Todas las verdades sobre la democracia son deflacionarias, a pesar de todo
Lo son porque sus afirmaciones no agregan nada a sus resultados y tampoco son afirmaciones sobre algo así como ‘rojo’, ‘duro’, ‘agudo’, ‘áspero’ o ‘agrio’, o ‘fétido’. Sus afirmaciones sirven para adornar los resultados que los humanos entre sí establecen, consiguen o pactan. Por eso no es extraño que en los Parlamentos los agentes de la política se las vean y se las deseen cuando quieren convencer a los oponentes de las excelencias de sus ideas. Qué distinto sería si estuvieran esos mismos interlocutores en torno a una paila haciendo una paella, y uno dijera al otro ‘Creo que le falta sal, ponle un poquito’.

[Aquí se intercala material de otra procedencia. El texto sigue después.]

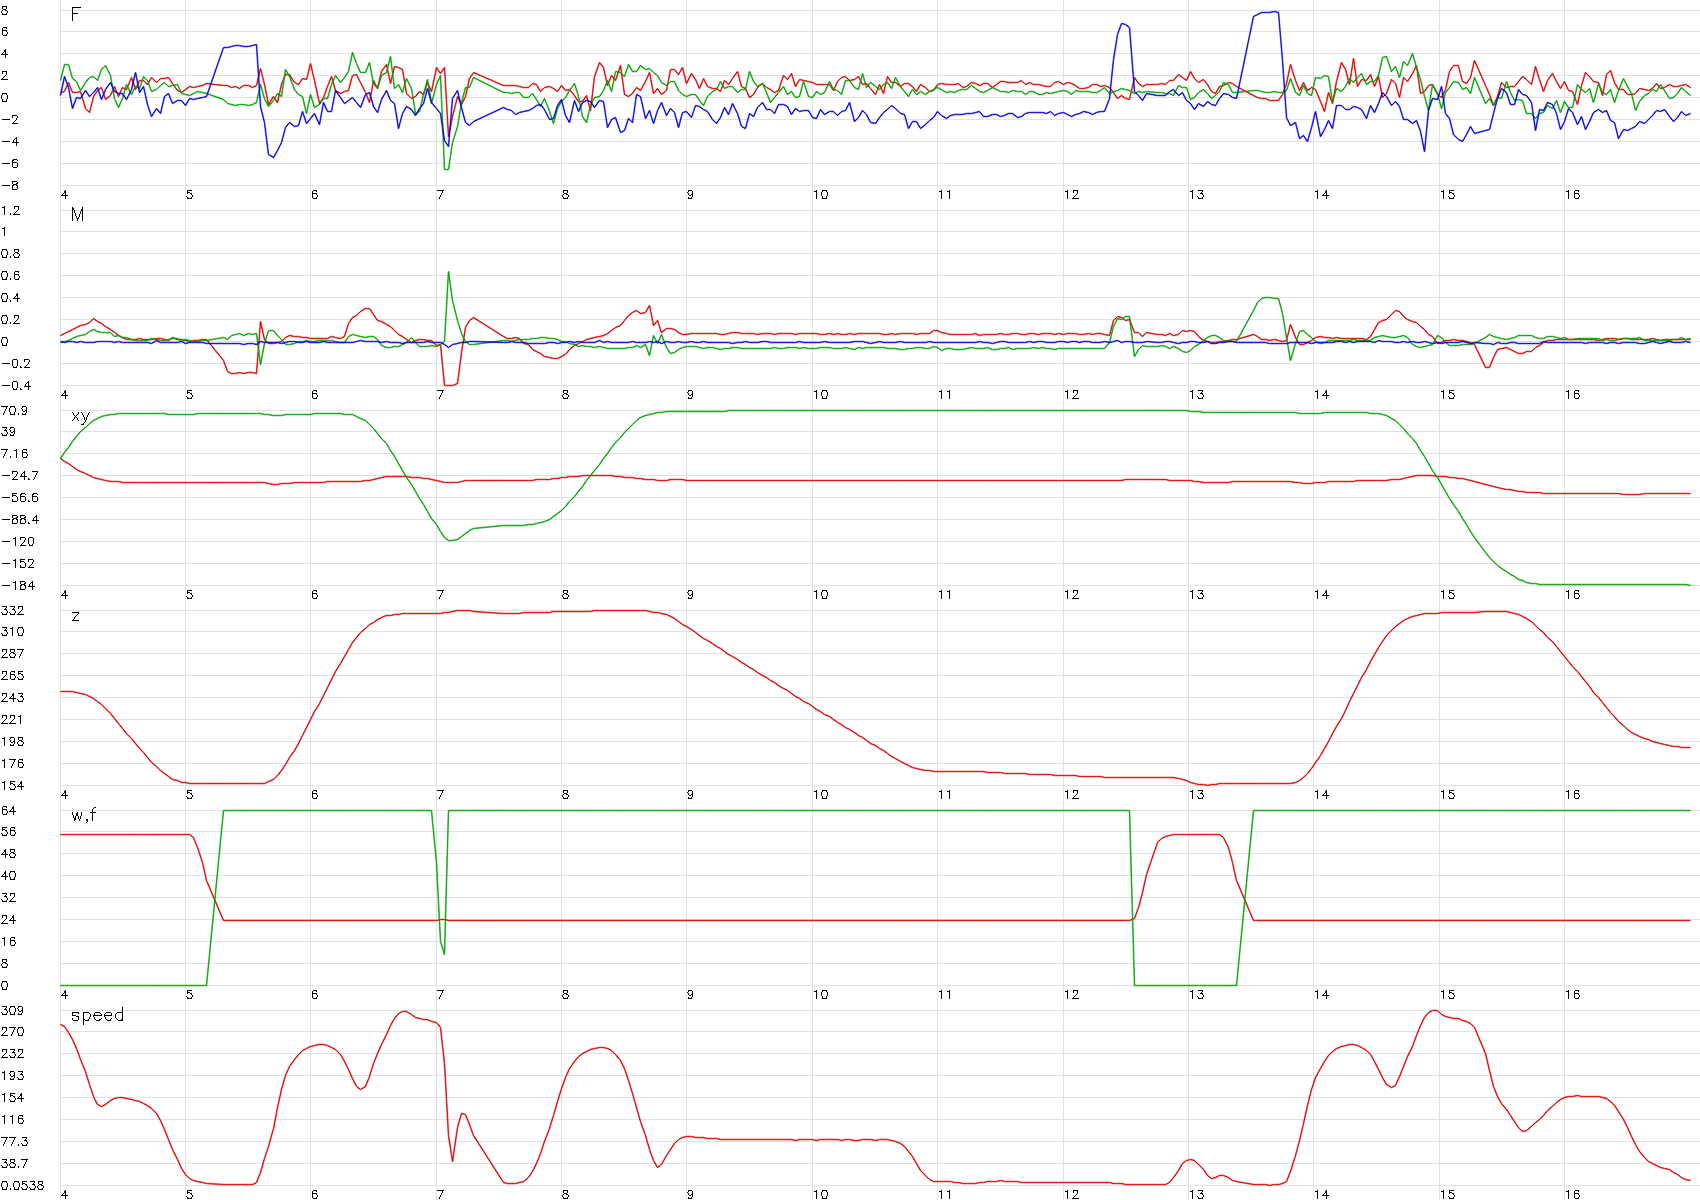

Por eso no puede haber verdades absolutas, robustas o realistas en la política; y por eso, también, es necesario que se corrijan los protocolos conversacionales, si es que se quiere saber de qué se está hablando, y comprender por qué hoy digo esto y mañana digo lo otro. Qué pasa. Qué pasa si ha cambiado la situación… ¿Es que es coherente empecinarse para así no aparecer ante el contrario como débil? ¿Qué sentido tiene hacerse el fuerte, el convincente, si luego las urnas, los acontecimientos dicen lo contrario? ¿Es que vamos a la Academia de Platón? Posiblemente a donde se va es, si se sigue ese camino, al desolladero.
Así pues, cuando se hable de política y de su concepto fundamental, el de la verdad democrática, debemos de pensar que estamos afirmando verdades que los hechos pueden siempre refutar. Muchas guerras se han generado porque no se ha sabido que ‘verdadero’ en ‘x es verdadero’, no agrega nada a ‘x’. Hablar de política no es tan fácil, aunque un día sí y otro también estemos asistiendo a esa galería de bustos parlantes que nos amargan las comidas.